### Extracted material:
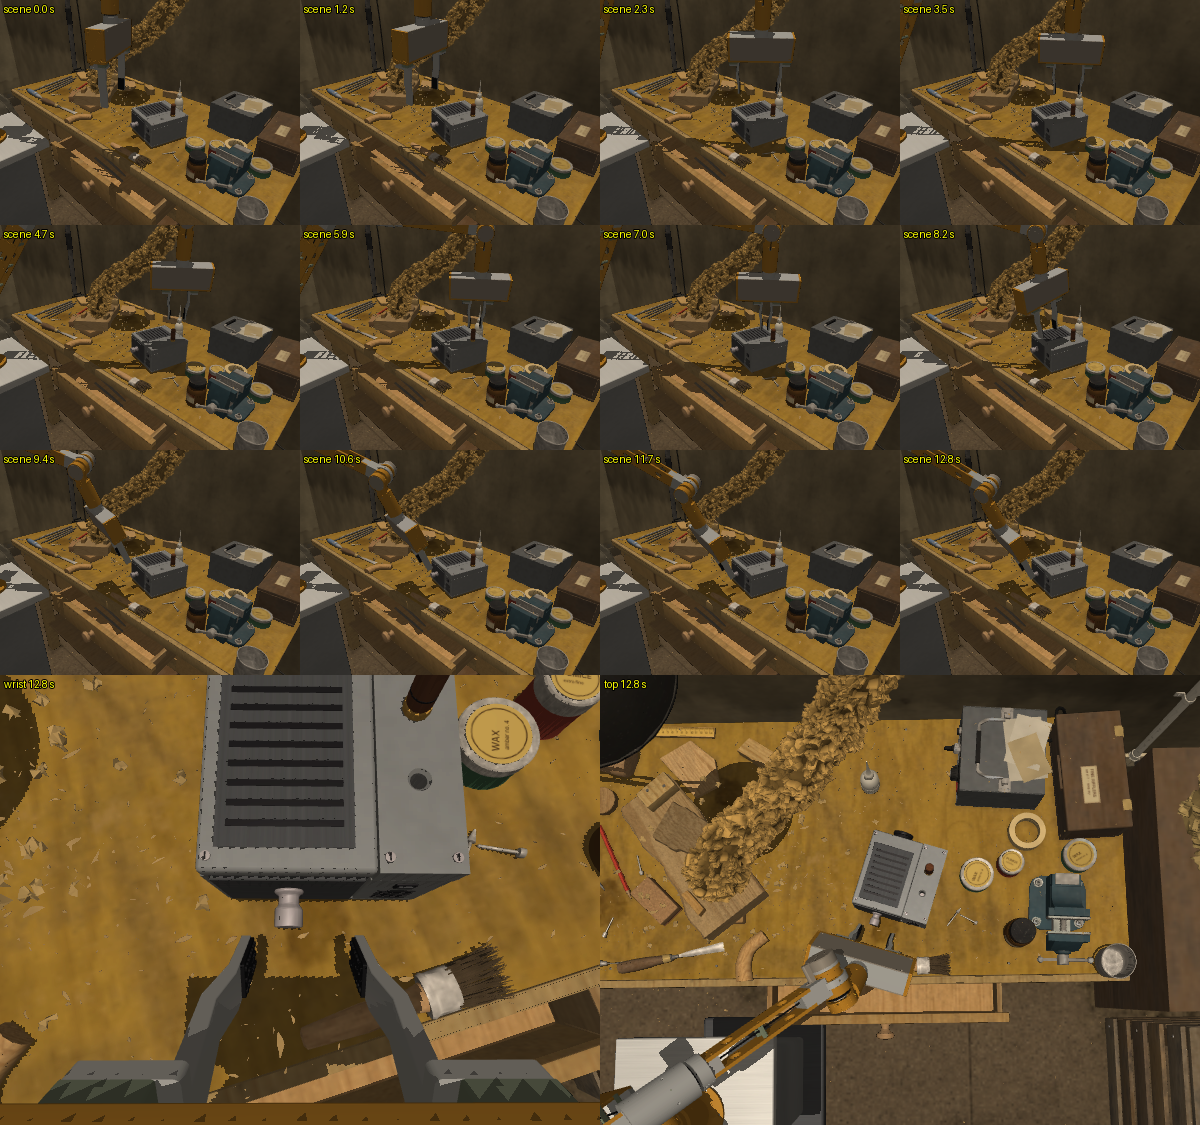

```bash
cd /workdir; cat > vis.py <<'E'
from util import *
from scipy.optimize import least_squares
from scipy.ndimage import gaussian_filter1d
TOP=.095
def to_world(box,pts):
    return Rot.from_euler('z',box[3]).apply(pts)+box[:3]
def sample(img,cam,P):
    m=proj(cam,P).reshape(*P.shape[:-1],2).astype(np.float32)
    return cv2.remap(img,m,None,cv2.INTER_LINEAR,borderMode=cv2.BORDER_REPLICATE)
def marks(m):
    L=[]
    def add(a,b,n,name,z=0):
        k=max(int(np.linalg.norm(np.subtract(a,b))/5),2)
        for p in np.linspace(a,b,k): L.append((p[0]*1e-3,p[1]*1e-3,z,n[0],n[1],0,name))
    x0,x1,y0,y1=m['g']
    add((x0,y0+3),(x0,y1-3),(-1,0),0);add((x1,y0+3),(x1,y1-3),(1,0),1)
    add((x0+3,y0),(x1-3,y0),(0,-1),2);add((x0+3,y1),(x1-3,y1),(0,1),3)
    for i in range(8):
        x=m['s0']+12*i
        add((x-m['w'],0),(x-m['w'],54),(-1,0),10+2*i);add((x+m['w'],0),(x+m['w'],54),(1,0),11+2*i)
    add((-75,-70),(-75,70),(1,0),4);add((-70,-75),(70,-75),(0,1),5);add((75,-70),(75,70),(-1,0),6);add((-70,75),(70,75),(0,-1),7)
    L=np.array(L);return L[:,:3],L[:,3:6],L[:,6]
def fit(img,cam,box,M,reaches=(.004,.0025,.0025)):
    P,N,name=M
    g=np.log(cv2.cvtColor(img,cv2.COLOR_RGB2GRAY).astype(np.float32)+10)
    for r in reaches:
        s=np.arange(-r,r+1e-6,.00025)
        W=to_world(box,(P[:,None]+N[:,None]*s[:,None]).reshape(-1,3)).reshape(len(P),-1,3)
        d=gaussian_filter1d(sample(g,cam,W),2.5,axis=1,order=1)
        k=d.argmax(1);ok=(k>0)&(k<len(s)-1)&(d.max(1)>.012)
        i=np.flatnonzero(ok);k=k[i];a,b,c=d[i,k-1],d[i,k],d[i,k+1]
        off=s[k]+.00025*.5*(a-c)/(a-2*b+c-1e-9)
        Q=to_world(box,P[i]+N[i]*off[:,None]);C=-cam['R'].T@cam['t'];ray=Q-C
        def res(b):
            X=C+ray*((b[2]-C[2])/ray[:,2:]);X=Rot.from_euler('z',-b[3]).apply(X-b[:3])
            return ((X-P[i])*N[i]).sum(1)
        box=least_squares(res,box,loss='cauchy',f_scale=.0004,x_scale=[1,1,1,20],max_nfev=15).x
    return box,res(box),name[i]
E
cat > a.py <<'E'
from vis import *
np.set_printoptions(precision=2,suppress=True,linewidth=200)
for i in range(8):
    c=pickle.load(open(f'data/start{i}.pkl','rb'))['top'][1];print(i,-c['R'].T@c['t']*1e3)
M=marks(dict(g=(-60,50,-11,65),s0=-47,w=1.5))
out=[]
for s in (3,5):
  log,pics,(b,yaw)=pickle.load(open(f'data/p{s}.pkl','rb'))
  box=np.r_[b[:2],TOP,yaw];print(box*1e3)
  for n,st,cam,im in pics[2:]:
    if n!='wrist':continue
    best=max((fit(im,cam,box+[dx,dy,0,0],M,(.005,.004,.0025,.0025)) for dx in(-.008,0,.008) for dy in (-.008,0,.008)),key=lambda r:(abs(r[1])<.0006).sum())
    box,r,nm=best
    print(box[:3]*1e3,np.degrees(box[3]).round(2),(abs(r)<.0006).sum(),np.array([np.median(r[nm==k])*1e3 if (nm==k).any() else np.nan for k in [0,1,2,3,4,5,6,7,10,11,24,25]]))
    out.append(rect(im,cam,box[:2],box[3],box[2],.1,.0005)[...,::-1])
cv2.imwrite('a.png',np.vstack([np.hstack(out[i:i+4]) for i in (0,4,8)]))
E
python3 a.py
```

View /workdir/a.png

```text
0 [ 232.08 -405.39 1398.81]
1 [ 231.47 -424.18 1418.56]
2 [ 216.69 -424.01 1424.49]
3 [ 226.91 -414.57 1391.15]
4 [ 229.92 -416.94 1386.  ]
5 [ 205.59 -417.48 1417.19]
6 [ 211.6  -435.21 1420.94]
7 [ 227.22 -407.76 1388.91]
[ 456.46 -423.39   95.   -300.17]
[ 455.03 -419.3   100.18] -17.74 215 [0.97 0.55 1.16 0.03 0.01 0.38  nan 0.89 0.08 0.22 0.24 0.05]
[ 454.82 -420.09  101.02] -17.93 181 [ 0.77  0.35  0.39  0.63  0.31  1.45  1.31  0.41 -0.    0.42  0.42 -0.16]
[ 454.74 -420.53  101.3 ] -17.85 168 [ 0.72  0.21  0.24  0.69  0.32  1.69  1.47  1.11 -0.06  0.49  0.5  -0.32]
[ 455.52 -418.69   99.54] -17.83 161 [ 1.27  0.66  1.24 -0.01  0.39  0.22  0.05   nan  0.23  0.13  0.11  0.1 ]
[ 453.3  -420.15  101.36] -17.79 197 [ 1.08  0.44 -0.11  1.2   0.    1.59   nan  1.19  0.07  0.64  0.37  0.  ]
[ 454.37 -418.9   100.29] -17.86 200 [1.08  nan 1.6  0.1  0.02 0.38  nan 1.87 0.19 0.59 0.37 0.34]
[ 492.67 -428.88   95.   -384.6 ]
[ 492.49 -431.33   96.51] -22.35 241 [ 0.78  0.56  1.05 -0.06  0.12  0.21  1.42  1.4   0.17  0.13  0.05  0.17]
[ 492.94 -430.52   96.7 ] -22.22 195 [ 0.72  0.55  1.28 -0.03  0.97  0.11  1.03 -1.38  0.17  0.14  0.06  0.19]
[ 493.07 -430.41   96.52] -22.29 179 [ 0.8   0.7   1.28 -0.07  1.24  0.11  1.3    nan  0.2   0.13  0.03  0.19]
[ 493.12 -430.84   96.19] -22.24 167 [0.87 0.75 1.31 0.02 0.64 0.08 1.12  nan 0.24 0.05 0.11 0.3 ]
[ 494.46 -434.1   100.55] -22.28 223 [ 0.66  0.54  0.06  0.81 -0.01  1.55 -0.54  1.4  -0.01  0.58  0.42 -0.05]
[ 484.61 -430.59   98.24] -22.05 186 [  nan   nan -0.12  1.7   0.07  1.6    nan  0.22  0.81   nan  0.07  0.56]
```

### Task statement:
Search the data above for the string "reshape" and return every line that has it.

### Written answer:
    m=proj(cam,P).reshape(*P.shape[:-1],2).astype(np.float32)
        W=to_world(box,(P[:,None]+N[:,None]*s[:,None]).reshape(-1,3)).reshape(len(P),-1,3)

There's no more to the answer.